Ah, la mode des prénoms… éternelle girouette ! Il suffit d’attendre, parait-il, pour que le ringard d’hier devienne le must-have de demain. Et lorsqu’on parle de prénoms, le cycle semble quasi-mathématique : bienvenue dans la règle (presque magique) des 100 ans !
Quand le passé se refait une jeunesse : retour sur la règle des 100 ans
Sophie Kihm, experte chez Nameberry, n’y va pas par quatre chemins : d’après elle, les prénoms suivent une rotation d’environ un siècle. Ceux qui vous semblaient has been hier – oui, vous Tony et Ellen – seront les véritables stars des maternités de vos arrière-petits-enfants. Selon l’experte, les noms passent par des phases de popularité, puis tombent peu à peu en désuétude : « Les noms ont tendance à se démoder après avoir été à la mode pendant un certain temps. »

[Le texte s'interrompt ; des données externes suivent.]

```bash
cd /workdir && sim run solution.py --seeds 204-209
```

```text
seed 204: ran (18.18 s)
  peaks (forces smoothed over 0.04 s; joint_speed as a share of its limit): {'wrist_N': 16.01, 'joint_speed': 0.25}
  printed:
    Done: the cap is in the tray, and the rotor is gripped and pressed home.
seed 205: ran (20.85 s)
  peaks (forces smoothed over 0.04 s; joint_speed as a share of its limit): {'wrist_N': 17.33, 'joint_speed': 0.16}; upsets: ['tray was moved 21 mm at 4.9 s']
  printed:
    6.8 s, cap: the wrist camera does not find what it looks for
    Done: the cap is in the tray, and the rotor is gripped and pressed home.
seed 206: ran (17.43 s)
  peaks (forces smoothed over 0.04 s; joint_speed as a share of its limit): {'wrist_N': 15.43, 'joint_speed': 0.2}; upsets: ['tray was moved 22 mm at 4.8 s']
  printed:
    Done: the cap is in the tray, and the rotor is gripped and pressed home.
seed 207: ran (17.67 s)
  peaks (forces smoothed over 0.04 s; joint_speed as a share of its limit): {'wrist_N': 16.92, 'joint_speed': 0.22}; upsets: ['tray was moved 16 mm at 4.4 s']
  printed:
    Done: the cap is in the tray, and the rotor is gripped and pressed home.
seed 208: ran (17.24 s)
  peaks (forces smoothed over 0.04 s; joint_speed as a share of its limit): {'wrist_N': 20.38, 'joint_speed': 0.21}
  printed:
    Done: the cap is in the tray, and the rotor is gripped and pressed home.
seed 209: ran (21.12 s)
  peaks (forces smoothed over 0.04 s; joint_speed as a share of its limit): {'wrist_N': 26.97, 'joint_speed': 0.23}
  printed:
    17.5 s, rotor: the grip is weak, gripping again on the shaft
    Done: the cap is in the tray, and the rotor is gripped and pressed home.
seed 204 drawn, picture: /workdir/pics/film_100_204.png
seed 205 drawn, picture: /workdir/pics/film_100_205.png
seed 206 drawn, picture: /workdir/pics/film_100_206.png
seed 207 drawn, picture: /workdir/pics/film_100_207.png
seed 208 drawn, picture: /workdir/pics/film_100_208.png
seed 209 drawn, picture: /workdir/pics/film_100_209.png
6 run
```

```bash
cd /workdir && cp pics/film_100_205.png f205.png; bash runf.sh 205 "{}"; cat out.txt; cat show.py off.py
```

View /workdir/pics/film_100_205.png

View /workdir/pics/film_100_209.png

Ce phénomène s’observe généralement à l’échelle de plusieurs générations. « Souvent, cela se mesure en termes de générations. Les noms liés à la génération des grands-parents du bébé sont généralement considérés comme faisant partie des choix les moins à la mode. Une fois qu’un prénom est en déclin, nous nous attendons à ce qu’il suive la règle des 100 ans. Les prénoms mettent environ 100 ans à revenir à la mode. » explique-t-elle. Voilà une bonne raison de conserver le vieux carnet de famille…
L’effet boomerang : les prénoms rétro en haut de l’affiche
En France, impossible d’ignorer ce revival : les prénoms rétro, jadis confinés au grenier du kitsch, signent un retour triomphal. Décider d’appeler son enfant par un prénom d’antan devient une petite révolution anti-conformiste, tout en restant profondément ancré dans l’authenticité et l’héritage familial. Ces noms évoquent parfois nos ancêtres, tout en s’offrant une nouvelle jeunesse : ils débordent d’un charme intemporel qui plaît à toutes les générations.
Selon l’experte britannique, ce regain n’est pas un hasard. Les prénoms populaires dans les années 1920 – comme Olive, Felix et Otis – connaissent aujourd’hui un nouvel engouement, armés d’une fraîcheur retrouvée. Sophie Kihm détaille : la mode du prénom redevient attirante… une fois la génération qui l’utilisait massivement éteinte (RIP les prénoms… et les générations !).
Classiques et éternels : la royauté ne meurt jamais (ou presque)
Soyons honnêtes : certains prénoms traversent les décennies sans prendre une ride. Il y a toujours les irréductibles, insensibles aux modes ! « Des noms comme James, Thomas, Henry, George, William et Alexander n’ont jamais quitté le top 30 en Angleterre et au Pays de Galles », relève Sophie Kihm. La stabilité de ces prénoms, souvent royaux ou très traditionnels, s’explique par leur ancrage dans la tradition – surtout pour les garçons.
A contrario, Sophie Kihm précise : « Les prénoms de filles sont historiquement plus ornementaux et donc plus sensibles aux tendances. » Les modeuses s’en doutaient : le risque de ringardise n’est jamais loin pour les prénoms féminins !
- Certains prénoms restent intemporels grâce à la tradition.
- Les prénoms rétro de garçons font un retour remarqué.
- La tendance est particulièrement marquée quand la génération précédente est un lointain souvenir.
Otis, Florence, Theodore… et après ? Le mystère du prénom tendance
Si vous avez remarqué l’apparition massive de petits Otis, Florence, Theodore ou Iris à la cour de récré, c’est le signe que la roue tourne. Ces prénoms retrouvent la cote car la génération de leur âge d’or est aujourd’hui en grande partie disparue. Rien de tel pour offrir à son enfant un prénom unique et chargé d’histoire – tout en épinglant un brin d’originalité sur le tableau familial.
À l’inverse, certains noms bien présents chez les générations précédentes prennent une pause : Stephanie, Ellen, Tony… Désormais, ils laissent leur place à la quête du « frais et moderne ». Mais il n’y a pas de quoi s’inquiéter : ce n’est qu’une question de temps avant leur grand retour. D’ici un siècle, préparez-vous à croiser à nouveau ces prénoms avec autant de décalage que d’enthousiasme.
Qui aurait cru qu’il suffisait d’un siècle pour passer de ringard à tendance ? Si vous cherchez un prénom pour votre futur bébé, n’hésitez pas à fouiller le grenier des prénoms rétro : la prochaine star des biberons s’y cache peut-être… pour cent ans à venir.